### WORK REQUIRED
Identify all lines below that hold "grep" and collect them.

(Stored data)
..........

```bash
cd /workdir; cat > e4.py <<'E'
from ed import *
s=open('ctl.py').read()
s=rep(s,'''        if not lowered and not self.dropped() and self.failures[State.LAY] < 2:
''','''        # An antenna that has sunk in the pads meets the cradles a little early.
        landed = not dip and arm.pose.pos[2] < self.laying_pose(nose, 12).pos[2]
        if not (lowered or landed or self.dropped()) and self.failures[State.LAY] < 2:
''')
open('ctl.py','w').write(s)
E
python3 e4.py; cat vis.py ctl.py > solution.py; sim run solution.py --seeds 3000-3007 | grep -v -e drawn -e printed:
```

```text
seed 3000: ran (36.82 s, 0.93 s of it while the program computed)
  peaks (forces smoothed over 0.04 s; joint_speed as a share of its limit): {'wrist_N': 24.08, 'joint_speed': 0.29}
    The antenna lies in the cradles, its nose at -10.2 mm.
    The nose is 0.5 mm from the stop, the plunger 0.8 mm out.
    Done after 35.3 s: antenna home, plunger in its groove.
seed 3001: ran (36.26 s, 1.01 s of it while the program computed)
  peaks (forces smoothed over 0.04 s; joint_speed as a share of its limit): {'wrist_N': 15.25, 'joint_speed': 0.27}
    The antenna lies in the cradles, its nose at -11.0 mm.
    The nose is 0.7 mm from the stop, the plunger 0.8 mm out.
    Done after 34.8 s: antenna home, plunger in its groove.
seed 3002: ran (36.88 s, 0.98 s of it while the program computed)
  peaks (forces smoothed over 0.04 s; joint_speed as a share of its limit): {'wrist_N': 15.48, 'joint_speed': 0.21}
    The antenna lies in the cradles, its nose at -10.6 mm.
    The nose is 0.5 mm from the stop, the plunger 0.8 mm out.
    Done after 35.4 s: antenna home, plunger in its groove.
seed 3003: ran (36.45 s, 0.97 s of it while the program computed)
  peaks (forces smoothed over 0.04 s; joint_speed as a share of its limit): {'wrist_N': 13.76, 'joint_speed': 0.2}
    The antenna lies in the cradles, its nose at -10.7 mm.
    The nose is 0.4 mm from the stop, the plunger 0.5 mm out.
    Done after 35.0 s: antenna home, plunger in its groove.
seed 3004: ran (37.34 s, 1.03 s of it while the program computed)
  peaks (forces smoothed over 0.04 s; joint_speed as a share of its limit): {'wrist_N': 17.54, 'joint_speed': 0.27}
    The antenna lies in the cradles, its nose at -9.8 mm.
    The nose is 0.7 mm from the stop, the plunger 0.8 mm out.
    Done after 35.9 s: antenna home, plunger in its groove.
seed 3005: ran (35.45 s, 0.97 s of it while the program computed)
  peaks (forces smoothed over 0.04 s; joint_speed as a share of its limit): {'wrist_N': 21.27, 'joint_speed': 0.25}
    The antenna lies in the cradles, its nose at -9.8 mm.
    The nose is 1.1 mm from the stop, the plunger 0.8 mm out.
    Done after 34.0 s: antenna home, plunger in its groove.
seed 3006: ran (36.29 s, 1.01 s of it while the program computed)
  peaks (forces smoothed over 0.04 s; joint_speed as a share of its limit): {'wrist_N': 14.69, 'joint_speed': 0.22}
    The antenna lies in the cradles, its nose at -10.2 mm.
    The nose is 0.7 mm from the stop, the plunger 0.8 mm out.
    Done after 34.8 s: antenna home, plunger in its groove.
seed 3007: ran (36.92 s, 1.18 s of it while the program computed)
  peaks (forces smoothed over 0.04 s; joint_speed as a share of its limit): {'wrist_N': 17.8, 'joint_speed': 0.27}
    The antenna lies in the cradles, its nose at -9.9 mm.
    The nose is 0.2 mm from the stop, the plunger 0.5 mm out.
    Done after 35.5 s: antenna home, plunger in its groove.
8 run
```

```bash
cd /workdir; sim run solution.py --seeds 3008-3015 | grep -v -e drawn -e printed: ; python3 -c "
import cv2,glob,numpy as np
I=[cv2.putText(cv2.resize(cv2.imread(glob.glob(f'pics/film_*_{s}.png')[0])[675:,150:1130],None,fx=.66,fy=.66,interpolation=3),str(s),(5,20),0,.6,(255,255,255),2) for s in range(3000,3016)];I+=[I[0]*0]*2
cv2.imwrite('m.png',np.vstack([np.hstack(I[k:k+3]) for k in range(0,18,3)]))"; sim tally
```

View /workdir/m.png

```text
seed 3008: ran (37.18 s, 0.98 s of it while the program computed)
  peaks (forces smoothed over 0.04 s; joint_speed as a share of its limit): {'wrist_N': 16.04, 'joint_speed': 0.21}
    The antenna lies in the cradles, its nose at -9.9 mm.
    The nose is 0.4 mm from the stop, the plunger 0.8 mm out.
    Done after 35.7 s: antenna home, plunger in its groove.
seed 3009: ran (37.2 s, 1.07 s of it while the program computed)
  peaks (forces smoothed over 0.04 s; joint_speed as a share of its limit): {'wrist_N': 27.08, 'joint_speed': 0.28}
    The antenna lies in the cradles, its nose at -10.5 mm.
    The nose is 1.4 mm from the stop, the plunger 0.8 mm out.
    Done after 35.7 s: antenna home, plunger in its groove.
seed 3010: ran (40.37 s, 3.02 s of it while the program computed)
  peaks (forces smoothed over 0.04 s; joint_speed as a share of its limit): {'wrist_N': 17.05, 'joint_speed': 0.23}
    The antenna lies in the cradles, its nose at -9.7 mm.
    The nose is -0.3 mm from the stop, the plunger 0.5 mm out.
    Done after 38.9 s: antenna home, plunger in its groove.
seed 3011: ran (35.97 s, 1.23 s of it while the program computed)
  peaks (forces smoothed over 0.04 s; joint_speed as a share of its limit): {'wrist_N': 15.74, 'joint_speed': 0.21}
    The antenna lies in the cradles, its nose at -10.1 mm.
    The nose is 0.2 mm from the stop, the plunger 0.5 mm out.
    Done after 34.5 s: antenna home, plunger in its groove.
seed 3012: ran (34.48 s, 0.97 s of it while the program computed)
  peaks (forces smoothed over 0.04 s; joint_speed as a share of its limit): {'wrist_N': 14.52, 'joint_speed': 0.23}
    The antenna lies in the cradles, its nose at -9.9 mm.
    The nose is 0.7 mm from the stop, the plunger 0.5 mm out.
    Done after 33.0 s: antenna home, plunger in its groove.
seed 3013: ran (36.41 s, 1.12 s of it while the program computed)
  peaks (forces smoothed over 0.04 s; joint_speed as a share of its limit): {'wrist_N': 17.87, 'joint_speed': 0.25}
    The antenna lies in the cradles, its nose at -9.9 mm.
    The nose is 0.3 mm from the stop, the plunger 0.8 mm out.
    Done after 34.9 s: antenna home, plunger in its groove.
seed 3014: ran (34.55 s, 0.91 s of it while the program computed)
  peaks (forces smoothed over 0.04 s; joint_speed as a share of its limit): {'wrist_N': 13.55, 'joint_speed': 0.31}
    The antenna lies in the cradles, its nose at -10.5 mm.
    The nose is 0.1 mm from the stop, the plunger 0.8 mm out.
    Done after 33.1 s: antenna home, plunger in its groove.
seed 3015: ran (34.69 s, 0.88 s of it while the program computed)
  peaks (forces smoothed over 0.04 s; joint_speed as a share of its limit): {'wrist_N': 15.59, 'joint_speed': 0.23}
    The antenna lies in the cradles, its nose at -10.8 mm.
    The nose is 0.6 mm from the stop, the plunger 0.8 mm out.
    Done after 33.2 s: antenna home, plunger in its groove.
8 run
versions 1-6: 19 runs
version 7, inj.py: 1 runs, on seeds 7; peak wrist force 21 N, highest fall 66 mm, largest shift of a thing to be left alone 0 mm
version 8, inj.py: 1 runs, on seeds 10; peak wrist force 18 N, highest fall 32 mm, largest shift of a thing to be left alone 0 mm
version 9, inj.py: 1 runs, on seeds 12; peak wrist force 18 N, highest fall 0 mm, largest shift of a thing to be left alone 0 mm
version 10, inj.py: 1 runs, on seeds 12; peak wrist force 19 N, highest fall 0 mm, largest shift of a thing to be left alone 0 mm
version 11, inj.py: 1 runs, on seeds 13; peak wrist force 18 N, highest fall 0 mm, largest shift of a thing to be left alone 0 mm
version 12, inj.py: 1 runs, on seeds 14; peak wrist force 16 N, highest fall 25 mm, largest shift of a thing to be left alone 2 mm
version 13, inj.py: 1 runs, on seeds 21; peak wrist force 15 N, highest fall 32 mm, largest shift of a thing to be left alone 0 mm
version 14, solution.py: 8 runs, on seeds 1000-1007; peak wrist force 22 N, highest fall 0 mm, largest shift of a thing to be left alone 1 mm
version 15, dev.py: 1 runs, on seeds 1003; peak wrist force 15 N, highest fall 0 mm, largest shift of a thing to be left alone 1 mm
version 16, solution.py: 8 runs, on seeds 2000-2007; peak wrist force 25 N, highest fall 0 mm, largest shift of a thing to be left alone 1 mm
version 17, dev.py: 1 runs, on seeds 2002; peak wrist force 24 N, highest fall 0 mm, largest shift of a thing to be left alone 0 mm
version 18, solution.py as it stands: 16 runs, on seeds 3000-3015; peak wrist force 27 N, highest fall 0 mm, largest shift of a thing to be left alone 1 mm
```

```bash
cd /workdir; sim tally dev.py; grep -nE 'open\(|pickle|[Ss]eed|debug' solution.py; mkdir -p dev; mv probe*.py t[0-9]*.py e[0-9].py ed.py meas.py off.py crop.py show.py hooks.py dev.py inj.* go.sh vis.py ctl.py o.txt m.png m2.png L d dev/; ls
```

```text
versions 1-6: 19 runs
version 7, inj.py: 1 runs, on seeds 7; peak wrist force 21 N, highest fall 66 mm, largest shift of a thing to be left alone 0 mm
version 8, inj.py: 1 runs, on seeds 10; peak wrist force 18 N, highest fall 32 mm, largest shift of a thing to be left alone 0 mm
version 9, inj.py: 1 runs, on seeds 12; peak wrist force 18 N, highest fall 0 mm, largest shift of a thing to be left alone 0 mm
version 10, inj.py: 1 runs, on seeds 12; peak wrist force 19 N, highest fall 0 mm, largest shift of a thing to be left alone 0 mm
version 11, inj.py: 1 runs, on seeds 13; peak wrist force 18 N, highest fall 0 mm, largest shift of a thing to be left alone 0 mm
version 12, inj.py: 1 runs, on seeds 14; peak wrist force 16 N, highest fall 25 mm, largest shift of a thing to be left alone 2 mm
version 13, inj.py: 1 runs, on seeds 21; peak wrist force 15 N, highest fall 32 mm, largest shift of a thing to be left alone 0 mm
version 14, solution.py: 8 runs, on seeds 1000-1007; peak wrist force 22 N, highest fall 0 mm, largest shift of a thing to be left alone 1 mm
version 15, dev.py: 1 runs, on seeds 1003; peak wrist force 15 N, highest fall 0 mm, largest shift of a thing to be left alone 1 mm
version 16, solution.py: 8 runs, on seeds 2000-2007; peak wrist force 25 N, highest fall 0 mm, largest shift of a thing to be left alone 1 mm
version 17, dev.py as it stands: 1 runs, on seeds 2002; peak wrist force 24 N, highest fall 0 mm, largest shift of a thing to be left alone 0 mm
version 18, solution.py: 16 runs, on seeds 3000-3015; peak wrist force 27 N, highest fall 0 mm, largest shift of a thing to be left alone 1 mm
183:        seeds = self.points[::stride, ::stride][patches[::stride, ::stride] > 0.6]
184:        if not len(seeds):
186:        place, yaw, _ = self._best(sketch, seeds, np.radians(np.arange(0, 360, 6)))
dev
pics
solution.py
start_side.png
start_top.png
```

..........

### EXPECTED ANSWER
python3 e4.py; cat vis.py ctl.py > solution.py; sim run solution.py --seeds 3000-3007 | grep -v -e drawn -e printed:
cd /workdir; sim run solution.py --seeds 3008-3015 | grep -v -e drawn -e printed: ; python3 -c "
cd /workdir; sim tally dev.py; grep -nE 'open\(|pickle|[Ss]eed|debug' solution.py; mkdir -p dev; mv probe*.py t[0-9]*.py e[0-9].py ed.py meas.py off.py crop.py show.py hooks.py dev.py inj.* go.sh vis.py ctl.py o.txt m.png m2.png L d dev/; ls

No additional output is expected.